To facilitate understanding of the above content, this embodiment provides an exemplary description, wherein this exemplary description takes the TCP protocol as an example, including: when measuring the port connectivity of the destination end, the interaction process is that the client, i.e., the execution end, sends a SYN message, i.e., the measurement message, and the server, i.e., the destination end, replies with a SYN+ACK message, i.e., the synchronization confirmation message. Because there is no need to actually establish a TCP connection, the client will reply with a RST message, i.e., the reset message, to disconnect the connection. However, on the server, this half-open connection will exist for a certain period of time. If the number of measurements on the server is relatively large, it will cause unnecessary waste of resources.

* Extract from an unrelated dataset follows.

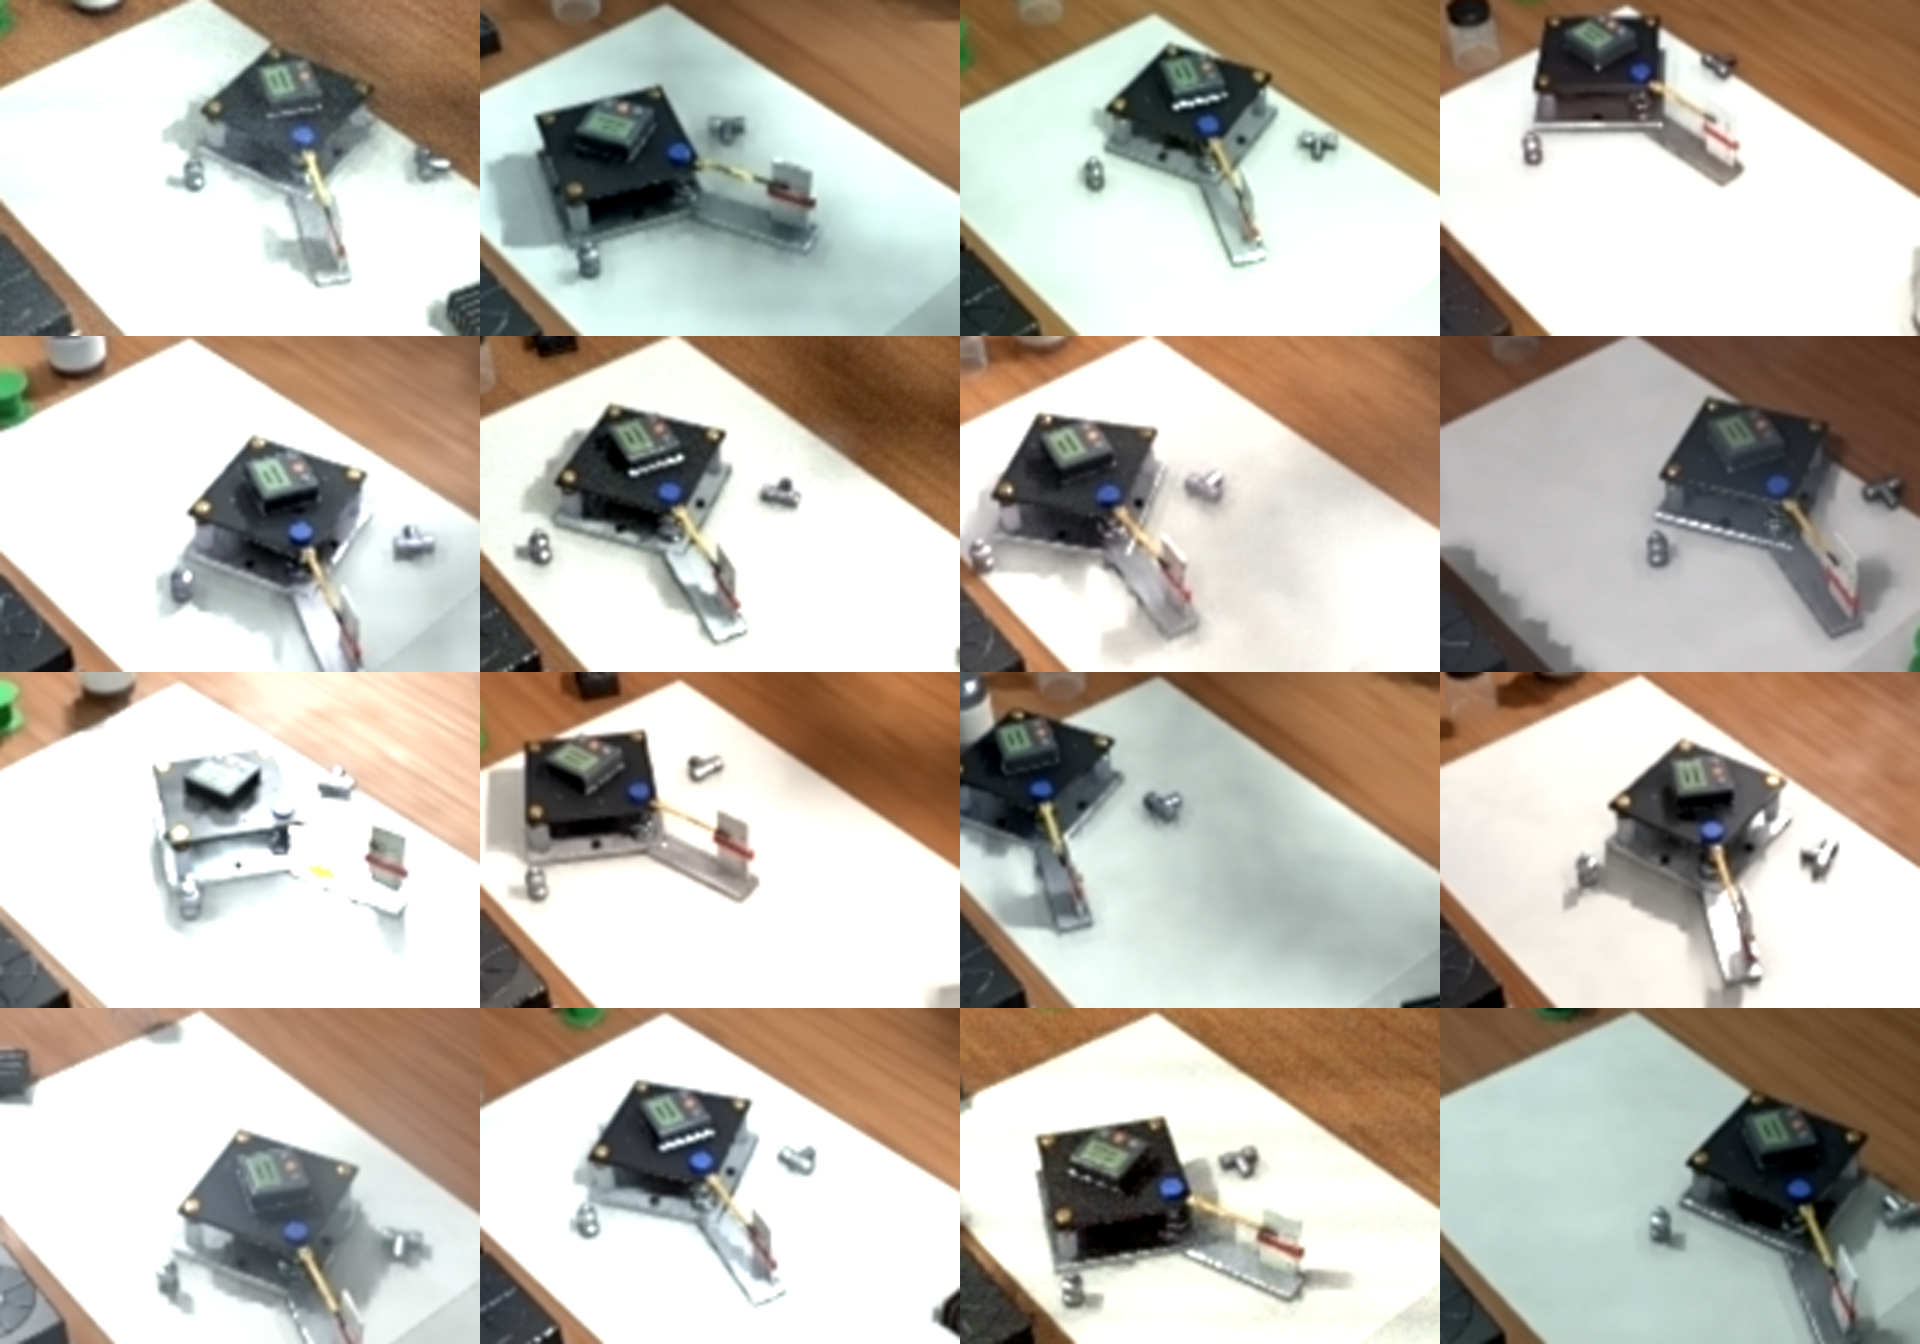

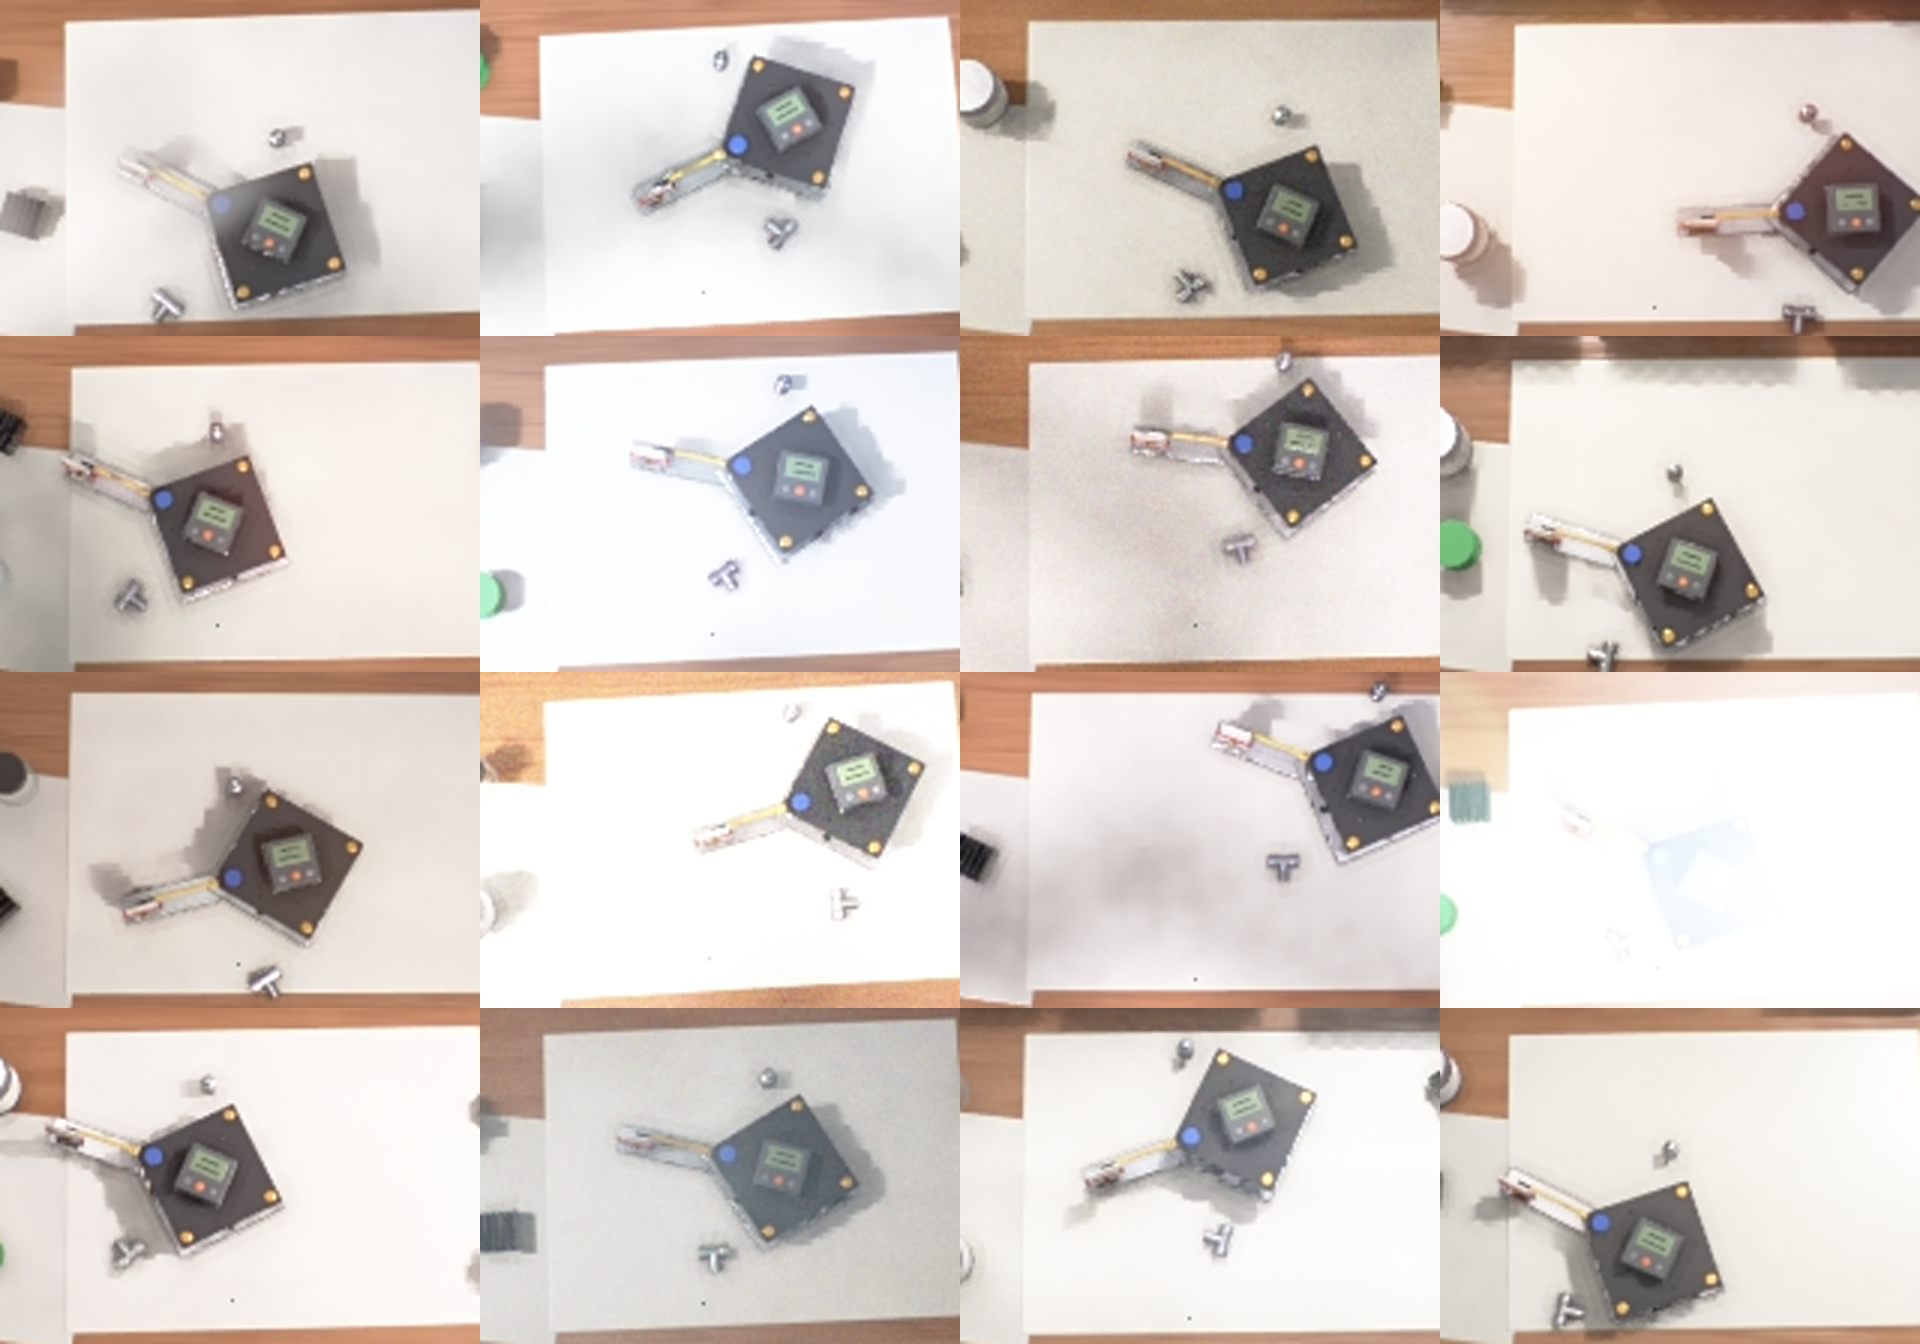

Therefore, when it is not necessary to measure port connectivity, this process can be optimized to avoid this situation. The optimized process is as follows: the client first sends a SYN message, but the destination port is an uncommon port or a port that the server does not listen to. If the server does not listen to the port, it will directly reply with a RST message, and there will be no half-open connection. At this time, the RTT indicators of the two servers are also obtained based on the reset message. In addition, a pair of round-trip messages are identified by the source port, destination port, and flag bit (SYN/ACK). Furthermore, if the port of the destination is monitored by the service, the destination will normally reply with a SYN+ACK message. If the SYN+ACK message is received, although the RTT indicator can be obtained at this time, because the normal three-way handshake process will cause a half-open connection problem, it is necessary to first mark the result of this round of network quality detection as no packet loss and attach the calculated RTT value, and then send an RST message and switch the port of the destination to another, less commonly used port for the next round of network quality detection. If the SYN+ACK message replied by the destination is still received, the aforementioned series of processes are repeated. If a RST message is received, the switching of the port of the destination is stopped.

In some embodiments, the original reply message is filtered from the kernel state, and the preset filtering conditions involved have different designs in network quality detection schemes implemented based on different transmission protocols, wherein the specific distinction is as follows:

In the ICMP measurement scenario, the PID number of the detection program process is filled in with the identifier in the ICMP header to ensure accurate screening of the destination reply message.

In the UDP measurement scenario, the destination reply message is an ICMP error message. The payload of the ICMP error message will be filled with the header information of the sent UDP protocol message, i.e., the target test message. Therefore, the header information of the UDP protocol message in the ICMP error message is obtained through a fixed offset, and accurate screening is achieved by comparing the source port and the destination port. In the TCP scenario, the TCP RST reply message will reverse the source and destination ports and return them. Therefore, the conditions can be set directly through the source and destination port information to achieve accurate screening. In the TCP and UDP scenarios, as shown in the above content, port switching of the destination will occur in special circumstances. In order to solve the problem of filtering the original reply message during the port switching process, the destination measurement message is constructed based on a port range. That is, no matter how the switch is made, the source and destination ports will only change within the several ports included in the port range. Therefore, the screening condition can be specified as a port set.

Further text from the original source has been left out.